This summer Governor Murphy hired someone who served time for taking bribes as a Passaic councilman to work as a special assistant to the State Commissioner of Education.

Marcellus Jackson will serve in the office of civic and social engagement for the department. Whatever the f@$# that is! What it is, is another $70,000 a year job to add to the public payroll and add to Murphy's resume of pandering to minority groups and special interests. This conviction wasn't the result of a youthful indiscretion of being involved with drugs or mischief. No! This was taking $26,000 worth of bribes for special favors in the city he was elected to serve. A clear breach of public trust and a major no-no. The kind of thing that should preclude one from serving in a public capacity in the future. Not now. Not in the Murphy administration.

Our own Dino Flammia participated in a press conference with the Governor today, and he essentially says it may be "the new norm" to see convicted officials back in state government.

When asked about the hire of Marcellus Jackson, Murphy said, "I hope we see a lot more than this -- that somebody made a mistake, they admitted it, they repented, they paid their price. We have to get these folks back up on their feet in society in this state. We have one of the harshest states in the nation in terms of allowing what I just said to happen. Marcellus has done all of the above and I think we should all accept that that should be the new norm." Murphy went on to say, "We feel completely comfortable with the process that Marcellus went through."

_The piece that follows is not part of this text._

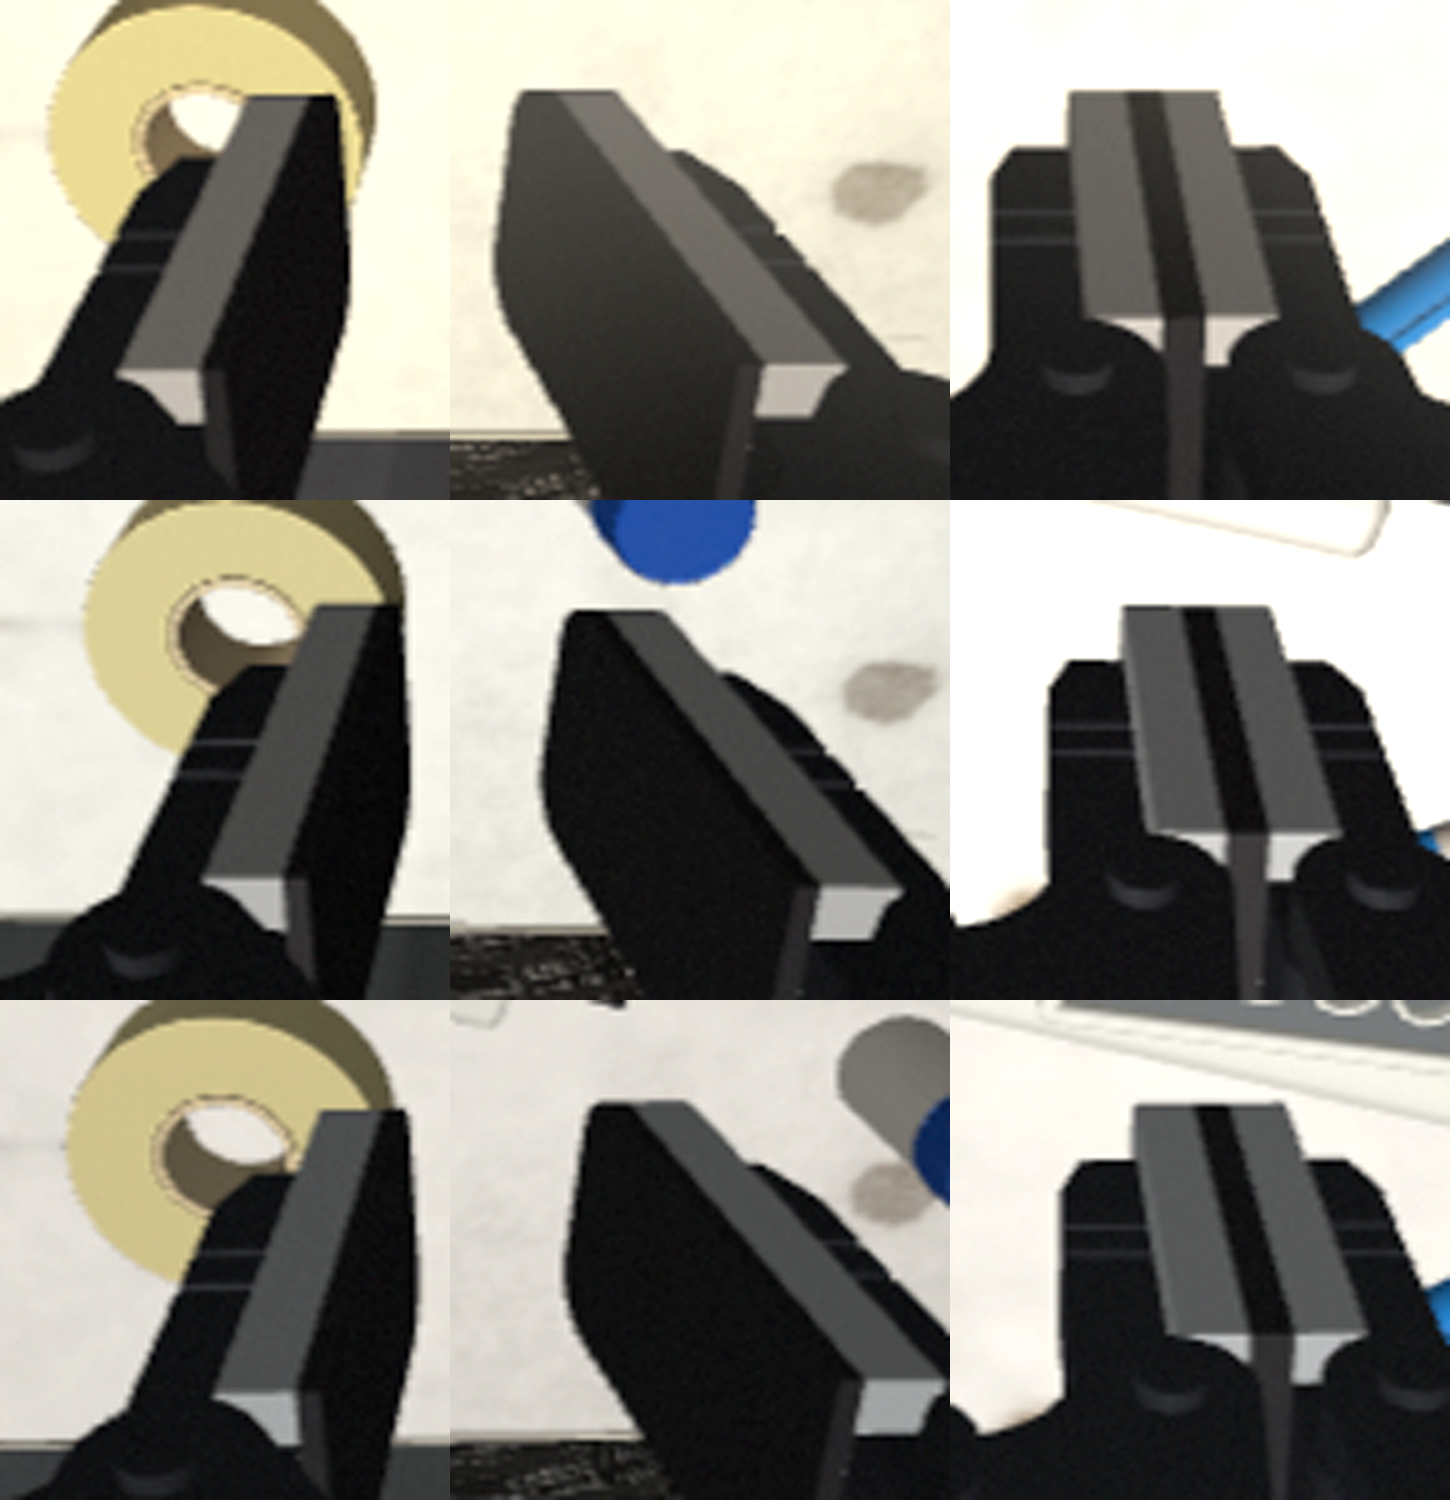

If all of this makes Murphy look like a compassionate liberal who believes in second chances and ups his street cred with the base, then it's good thing in his eyes. Yes, the world is upside down. Which makes it all the more easy for your money to fall out of your pockets and into the coffers of the state government. When he met the fake official in a parking lot back in 2007 to take a $6,000 payment, Jackson said "I appreciate it, baby...good things is gonna happen," That didn't turn out as well as he hoped that day. But on the day of his sentencing in December of that year, he said "I shall return." And he has. Lucky us!